A new but potentially important mechanism is the Congressional-Executive Commission on the People’s Republic of China (CECC), established in October 2000. Created by Congress in the law extending permanent normal trade relations status to China, the CECC has a mandate to monitor China’s compliance with international human rights law. Each year, the CECC must issue a report to the president and Congress that includes recommendations for executive or legislative action. To enable the CECC to meet its mandate, the administration and Congress must make this initiative a high priority, and funding for the commission should be substantially increased. The 23 appointed members of the CECC should be senior representatives of their institutions, and they should have credibility with the Chinese government to ensure that both they and the commission staff will be able to visit the country and do firsthand reporting. CECC members should also seek cooperation with similar institutions in other countries.
The CECC offers the opportunity to work constructively with China on human rights concerns. The CECC could recommend or even provide technical assistance or financial support to the Chinese government in the areas of legal reform and human rights implementation. Labor rights is an issue in which the U.S. and China share many concerns, some of which will be exacerbated by China’s imminent accession to the WTO. By approaching this issue as equals with lessons to learn from one another, the U.S. could improve overall relations with China as well as advance an important international human rights agenda.

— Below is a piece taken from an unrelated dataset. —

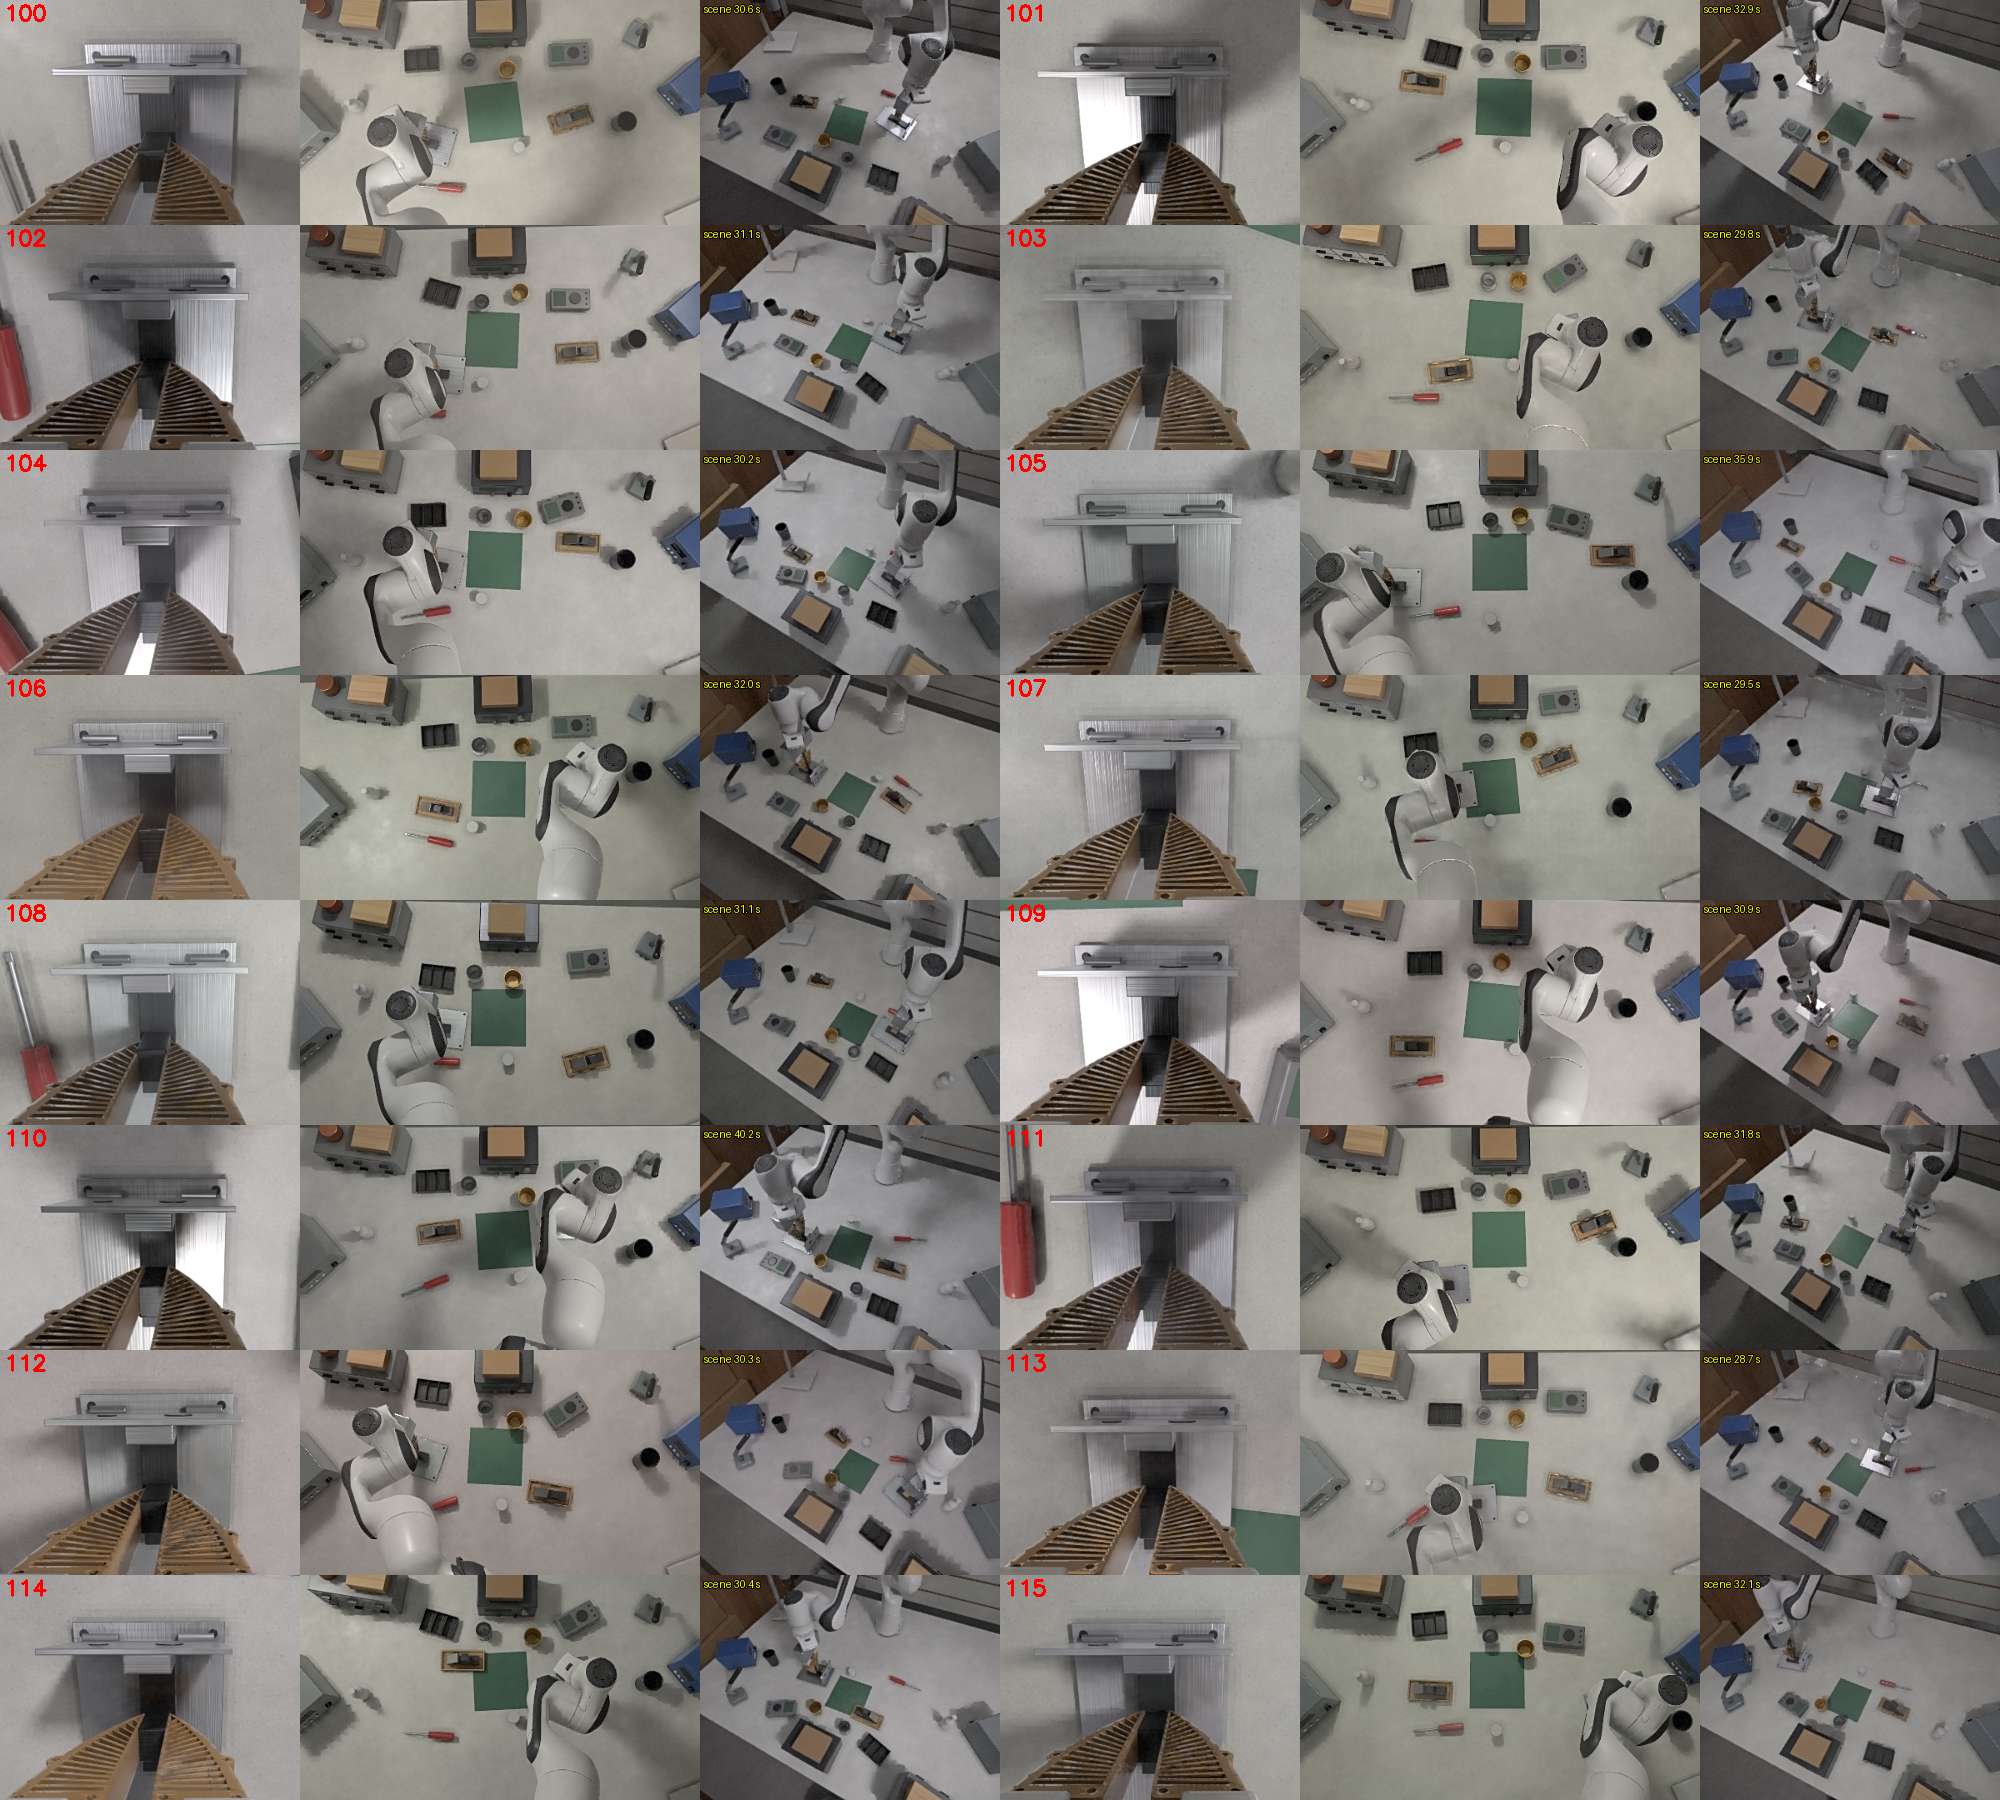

Promoting human rights in China is clearly in the best interest of the United States. Working to enhance the human rights situation in the PRC reflects democratic values and supports those inside China seeking political and social reform. In addition, by encouraging China to uphold its obligations under human rights treaties, the U.S. will likely strengthen China’s commitment to implementing other international agreements on issues of trade and security.